さてさて、世界の動きとはあまり連動しない日本の動きはともかく、日本で粛々と大麻取締法改正が進んでいたタイミングでタイのバンコク、クイーンシリキットコンベンションセンターで開催された第二回アジアインターナショナルヘンプEXPOでは世界中から大麻関連のVIPが集まりフォーラムを展開、日本からも第一回世界麻環境会議(京都フォーラム)のオーガナイザーでもあり現在栽培免許取得者でもある岡沼隆をはじめ4名が登壇。EXPOでは世界中から集まった機器や肥料メーカー、そしてディスペンサーなどなどの中に、日本からは島津製作所の関連企業、そして世界的評価が爆上がり中の甲冑のハサミ屋さん「サボテン」などと共に、日本の伝統文化として精麻と精麻アイテムを展示する「JAPAN GOLDEN HEMP」、日本の大麻の食文化とタイの食文化を融合させた麻の実稲荷寿司やヘンプミルク、ヘンププロテインなどを紹介した「JAPAN ASAKUSAYA CAFE」などが出店し会場を盛り上げた。また、メインステージではドキュメンタリー映画「麻てらす」の上映や「麻の実の健康と未来」と題した麻の実料理研究家の玉尾伊都子と麻農家の針ヶ谷麻子とのセッション&WS、そして日本最大の麻農家である大森由紀の講演と注連縄作りのデモンストレーションなども開催された。
今回で2回目となるアジアインターナショナルヘンプEXPOの捉え方はさまざまだ。日本の現状と比較すると会場は違法物だらけということになるし、日本と比べればだいぶ進んでいるということもいえる。会場内には煙は立っていないが、フレッシュな大麻で溢れ、漂う香りだけで厚労省の否定する「麻酔い」するほどだ。また、タイの大麻の現状を表すように、まだまだ発展途上で、そこにあるのは大麻産業向けの機器であり肥料であり、道具であり製品だった。他業種のEXPOなどでは見られる、先進ビジネスモデルの提示やより深い環境配慮、未来へのイノベーション提案、そして文化や思想への昇華や落とし込みといった成熟さはあまり見られなかったが、未成熟であるがゆえの情熱と活気、向上心に満ちたEXPOとなっていたように思う。今後どのような発展と進化、そして深化をしていくのか楽しみなEXPOのひとつだ。タイも合法化、合法化と騒ぐ日本の状況と同様にアクセルとブレーキの間でまだまだもがいている。たかが大麻、されど大麻の中で各国がどのようなバランスをとり、それぞれの個人がどのように動くのか、アクセルとブレーキの狭間で、そして表裏さまざまに動きはじめている。
松浦 良樹〈Matsumura Yoshiki〉プロフィール
環境問題や自然エネルギー、伝統文化などをメインテリトリーとするライターとして様々な媒体に執筆。

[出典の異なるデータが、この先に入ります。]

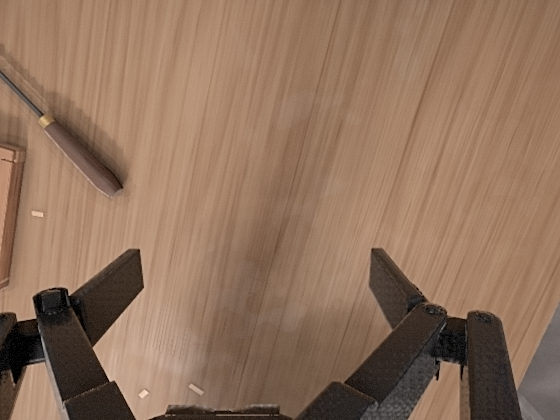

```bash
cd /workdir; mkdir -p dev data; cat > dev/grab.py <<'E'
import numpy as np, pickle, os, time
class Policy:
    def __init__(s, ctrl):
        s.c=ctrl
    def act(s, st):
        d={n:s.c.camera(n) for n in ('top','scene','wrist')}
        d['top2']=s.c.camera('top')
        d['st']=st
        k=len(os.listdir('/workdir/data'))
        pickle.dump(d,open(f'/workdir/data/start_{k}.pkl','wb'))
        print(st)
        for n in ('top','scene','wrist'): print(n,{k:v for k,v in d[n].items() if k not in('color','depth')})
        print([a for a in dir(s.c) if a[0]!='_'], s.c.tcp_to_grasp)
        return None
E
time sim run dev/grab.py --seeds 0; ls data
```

NPO法人日本麻協会理事などを務め、2016年7月に理事・長岡 沼隆とともに国立京都国際会館で開催された「第1回 世界麻環境フォーラム」(別名「京都ヘンプフォーラム」)と呼ばれる「IHEF(International Hemp Environmental Forum)」の初イベントを開催した。このイベントには、世界中から麻の専門家や産業家の他、安倍昭恵総理夫人(当時)、京都市長、京都最古の神社である上賀茂神社宮司をはじめ、大麻に理解のあるメンバーが広く参加した。
また、蚊帳研究家として蚊帳の歴史や文化の研究に努めるとともに、ヘンプ100%の藍染の蚊帳やヘンプストロー、ヘンプフィルター、ヘンプなどの衣食に関わる大麻アイテムの開発に携わり、普及活動を続けている。

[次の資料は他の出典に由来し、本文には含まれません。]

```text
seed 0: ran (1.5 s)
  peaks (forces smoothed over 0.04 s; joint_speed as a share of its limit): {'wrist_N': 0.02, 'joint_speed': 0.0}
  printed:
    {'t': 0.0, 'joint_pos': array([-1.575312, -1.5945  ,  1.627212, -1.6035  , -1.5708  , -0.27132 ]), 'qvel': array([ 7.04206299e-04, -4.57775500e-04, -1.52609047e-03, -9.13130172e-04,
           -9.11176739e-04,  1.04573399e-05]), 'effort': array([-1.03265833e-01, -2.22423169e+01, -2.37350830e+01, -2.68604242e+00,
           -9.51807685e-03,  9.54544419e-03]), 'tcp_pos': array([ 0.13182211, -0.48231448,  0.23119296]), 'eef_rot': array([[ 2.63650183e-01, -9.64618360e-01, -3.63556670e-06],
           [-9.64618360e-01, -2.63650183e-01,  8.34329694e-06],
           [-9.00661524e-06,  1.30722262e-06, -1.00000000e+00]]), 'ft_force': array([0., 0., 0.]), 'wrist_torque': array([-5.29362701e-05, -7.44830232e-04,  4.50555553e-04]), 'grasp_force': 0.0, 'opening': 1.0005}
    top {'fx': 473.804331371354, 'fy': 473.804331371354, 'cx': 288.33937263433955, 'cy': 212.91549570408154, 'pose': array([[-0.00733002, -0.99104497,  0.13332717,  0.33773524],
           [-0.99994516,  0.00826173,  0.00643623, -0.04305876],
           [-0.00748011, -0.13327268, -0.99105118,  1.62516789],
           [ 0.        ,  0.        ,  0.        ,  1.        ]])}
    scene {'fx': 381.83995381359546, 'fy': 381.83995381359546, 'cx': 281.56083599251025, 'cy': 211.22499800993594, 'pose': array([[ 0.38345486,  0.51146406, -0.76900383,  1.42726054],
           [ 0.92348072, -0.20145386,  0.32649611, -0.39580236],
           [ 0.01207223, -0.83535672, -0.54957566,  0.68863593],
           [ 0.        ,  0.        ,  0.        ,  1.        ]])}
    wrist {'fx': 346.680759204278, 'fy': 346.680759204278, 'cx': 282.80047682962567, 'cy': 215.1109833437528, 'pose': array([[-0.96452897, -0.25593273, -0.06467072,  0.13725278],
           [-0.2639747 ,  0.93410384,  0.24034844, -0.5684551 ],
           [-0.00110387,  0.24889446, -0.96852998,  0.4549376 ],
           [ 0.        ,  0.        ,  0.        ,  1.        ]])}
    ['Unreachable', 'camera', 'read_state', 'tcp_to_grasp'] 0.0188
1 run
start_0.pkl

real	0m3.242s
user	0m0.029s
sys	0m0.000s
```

2019年ネパールで開催された「ASIA HEMP SUMMIT」において「大麻と蚊帳の博物館の創設」「日本の祈りに関連した大麻」に向けた企画で起業家賞を受賞。大麻の専門店「麻草屋」代表でもある。
また、タイ王国バンコクで開催された「アジア国際ヘンプエキスポ 2022 」では二大パビリオンのひとつ「golden hemp pavilion」の責任者を務めた。
2023年、青淵渋沢栄一翁顕彰会〈士魂商才〉賞を受賞。